Cox was first selected to stand for Parliament in 2000 by the Torridge and West Devon Conservatives. In the following 2001 general election, he came second to incumbent Liberal Democrat John Burnett by 1,194 votes.

After the 2001 election, Cox was reselected. Burnett announced in 2003 that he would not contest the seat again, and at the 2005 general election Cox defeated the new Liberal Democrat candidate, David Walter, gaining a majority of 3,236. Cox made his maiden speech in the House of Commons on 28 June 2005.

Cox was re-elected as MP for Torridge and West Devon at the 2010 general election with a slightly decreased majority of 2,957 votes (5.4%).

At the 2015 general election, Cox was re-elected with an increased majority of 18,403 votes (32.5%).

In January 2016, it was reported he had a number of office expense claims for items, such as a 49 pence pint of milk, rejected by the Commons authorities. In response, Cox said that his staff had been unaware of a recent change in the rules for office expenses, which no longer permitted office hospitality items such as tea, coffee or milk to be claimed.

In February 2016, Cox told the House of Commons that he had concluded, after examining the published renegotiation proposals, that the case for leaving the EU was now overwhelming and that he would vote to do so in the forthcoming referendum.

Cox was again re-elected at the snap 2017 election, with his majority increasing to 20,686 (34.7%).

In the House of Commons he has sat on the Environment, Food and Rural Affairs Select committee, the Committee on Standards and the Committee on Privileges. Cox resigned from the latter role in 2016 after registering more than £400,000 of outside earnings within the time limit.

On 9 July 2018, Cox was appointed to the Cabinet as Her Majesty's Attorney General for England and Wales and Advocate General for Northern Ireland.

In the 2019 general election, Cox was re-elected with 60.1% of the vote and a majority of 24,992 (41.8%), which was reduced to 31.6% of the vote, majority 3,950 in 2024.

===Attorney General===

On 9 July 2018, Theresa May appointed Cox as attorney general taking over from Jeremy Wright following a Cabinet reshuffle, prompted by the resignations of David Davis and Boris Johnson. Two days later on 11 July, Cox was sworn in as a member of Her Majesty's Most Honourable Privy Council.

On 1 December 2018, The Sunday Times newspaper reported the leaked contents of a recent letter written by Cox to Cabinet Ministers detailing the Attorney General's legal advice on Theresa May's Brexit deal. The newspaper reported that his legal advice declared the Withdrawal agreement's backstop protocol would mean the UK being indefinitely locked into a customs union with the EU if future negotiations collapse and that the only way the UK could leave the Backstop would be the signing of a future trade deal which could take many years to complete. The former Brexit Secretary Dominic Raab and three serving Cabinet members confirmed the contents of the letter to the Sunday Times.

In February 2019, Theresa May placed Cox in charge of negotiating changes to the Northern Ireland backstop in the EU withdrawal agreement.

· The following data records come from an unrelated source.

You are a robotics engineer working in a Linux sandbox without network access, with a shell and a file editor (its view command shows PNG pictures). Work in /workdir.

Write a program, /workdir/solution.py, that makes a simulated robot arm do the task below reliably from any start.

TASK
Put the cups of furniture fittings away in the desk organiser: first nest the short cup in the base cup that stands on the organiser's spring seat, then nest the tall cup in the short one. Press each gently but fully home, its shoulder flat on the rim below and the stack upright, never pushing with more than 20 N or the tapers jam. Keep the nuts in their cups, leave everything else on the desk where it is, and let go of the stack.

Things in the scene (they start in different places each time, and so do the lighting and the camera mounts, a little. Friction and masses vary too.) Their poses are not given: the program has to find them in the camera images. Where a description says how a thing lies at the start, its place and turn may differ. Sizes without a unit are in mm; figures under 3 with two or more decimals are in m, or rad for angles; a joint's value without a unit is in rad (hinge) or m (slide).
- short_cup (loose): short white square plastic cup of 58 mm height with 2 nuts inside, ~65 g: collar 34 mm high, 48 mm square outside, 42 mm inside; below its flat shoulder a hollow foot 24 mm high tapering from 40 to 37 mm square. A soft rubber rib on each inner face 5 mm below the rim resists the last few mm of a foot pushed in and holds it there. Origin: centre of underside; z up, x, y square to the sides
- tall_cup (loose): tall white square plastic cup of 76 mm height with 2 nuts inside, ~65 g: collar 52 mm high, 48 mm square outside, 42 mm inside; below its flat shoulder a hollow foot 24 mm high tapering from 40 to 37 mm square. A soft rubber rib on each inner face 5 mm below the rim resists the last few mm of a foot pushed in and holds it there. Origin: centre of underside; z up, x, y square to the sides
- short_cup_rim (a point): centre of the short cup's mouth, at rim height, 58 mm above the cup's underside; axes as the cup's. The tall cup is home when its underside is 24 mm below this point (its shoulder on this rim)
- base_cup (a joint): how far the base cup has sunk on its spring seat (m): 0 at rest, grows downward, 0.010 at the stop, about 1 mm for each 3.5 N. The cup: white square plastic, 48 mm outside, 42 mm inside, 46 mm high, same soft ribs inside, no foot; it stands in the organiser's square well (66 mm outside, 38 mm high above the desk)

On 24 September 2019, the Supreme Court of the United Kingdom ruled unanimously that Prime Minister Boris Johnson's prorogation of parliament was unlawful, overturning the High Court's judgment, given by the Lord Chief Justice, in the government's favour. On the same day, minutes of a conference call between cabinet ministers (which included Cox) were leaked to Sky News. The minutes of the call, which took place after the prorogation had been approved by the Queen, detailed that Cox briefly told the cabinet at that time that in his view the prorogation was lawful and constitutional and that any accusations of unlawfulness "were motivated by political considerations". Cox's full advice to the Government has not been published, as per precedent to protect government legal advice being prone to influence. The next day Cox appeared in the House of Commons to answer an urgent question on the Government's legal advice and on the implications of the Supreme Court's decision. Cox rebutted calls for him to resign and criticisms of the Government's position, stating that senior and distinguished judges had agreed with the Government's view that the issue was not justiciable and chiding MPs for refusing to agree to a means of the UK leaving the EU while repeatedly preventing the House of Commons from dissolving for an election.

In February 2020, Cox said the public is concerned about the creeping "judicialisation of politics" and said people were right to worry that unelected officials were making decisions that ought to be taken by Parliament. He promised there would not be radical reforms. He stated his opposition to the highly politicised US selection process of Supreme Court and suggested he preferred the Canadian system. Cox said that "there's a case for looking at how supreme court judges are appointed... There's a committee of the Canadian parliament that carries out interviews [of candidates]."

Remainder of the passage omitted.